In writing some apps for some APP-V 5 performance testing, I stumbled on a problem that was at least new to me.
I know that in App-V 5 the client will only run Virtual Services under the Local System account. But I didn’t know that it totally ignored the others, I thought it captured them and just changed the account. It doesn’t do that. It will only capture services that are set to run under the Local System account.
This is very odd, since if you use Visual Studio 2013 and create a new software project in C# for a service, the sample code that Microsoft provides developers on MSDN to create a service is set to run under the Local Service account. So we aren’t talking legacy code here. Meaning that Microsoft’s App-V 5 doesn’t capture its own sample app.
In the days of old, virtual services could be run under any credentials. During one of the App-V 4.6 releases (SP1 or SP2, I don’t remember), the sequencer changed and although it would capture the service and service account, the sequencer GUI was changed to no longer allow us to change the account on the Sequencer editor tab. This, while not ideal, was OK. It was rare that you would actually need to change the account, but if you did you just needed to think about it in advance and change it in the Windows Services Manager while in monitoring mode. And you would only do this if you had a good reason AND knew the app well enough to know if changing the account would work.
Back to App-V 5. Because the client will only run services under the Local System account now, I guess the sequencer guys decided to only capture those services set to run under Local System. ALL OTHER SERVICES ARE SILENTLY IGNORED. No warning, no nothing. Yes I can get those services to run virtually in most cases, but:
- I have to know that a service is missing.
- I have to re-try the sequence and, while in monitoring mode, change the service logon account using the Windows Services Manager.
- I have to figure out how to test if this causes a problem.

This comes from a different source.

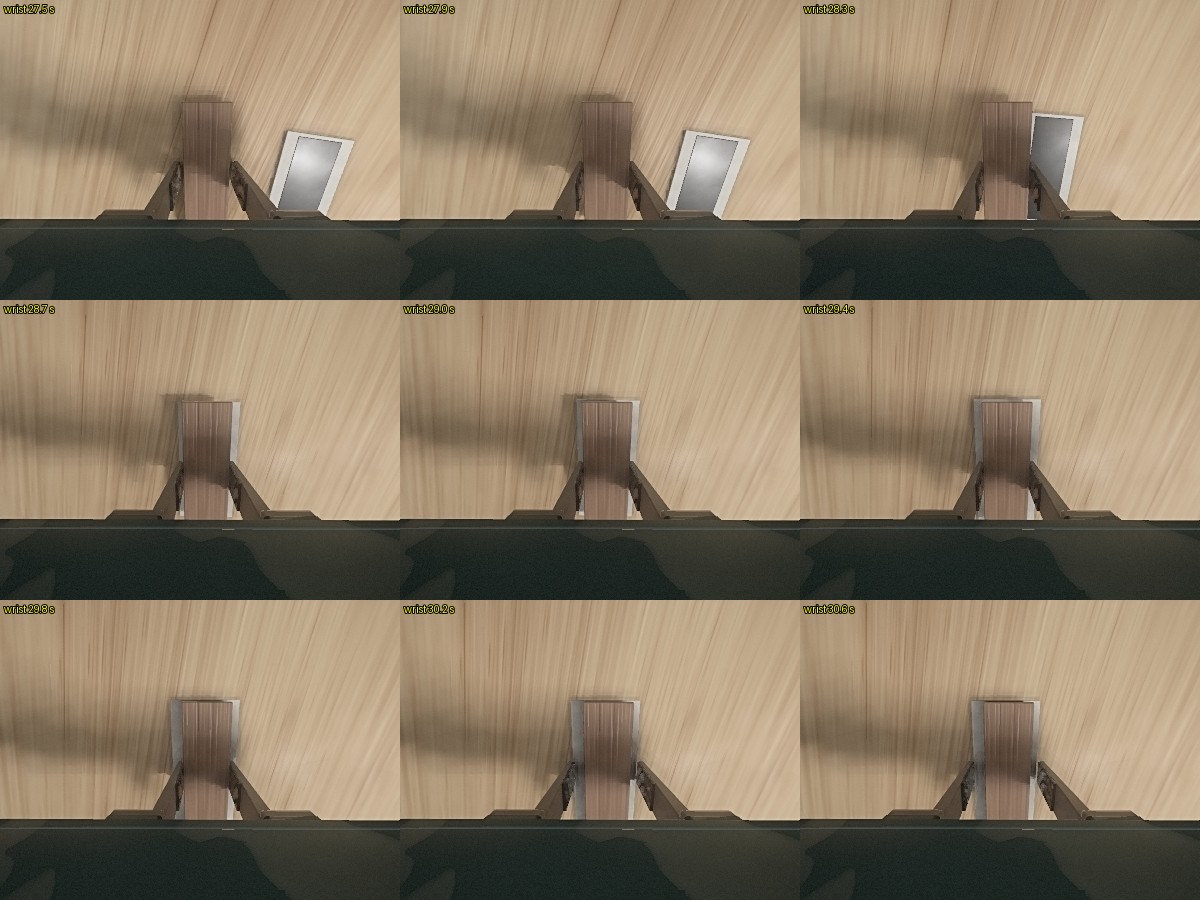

It is that first bullet that is the problem. At a minimum, the sequencer should put up a warning in the report. Something like the DCOM warning would help an awful lot. Much better would be to just capture the service, changing the logon account for the service, and then warn me. That would kill off the second bullet above. Best would be to support virtual services under any account, but I guess that I can live without that.
Yeah, I still have that third bullet. But that legitimately is my problem and not Microsoft’s.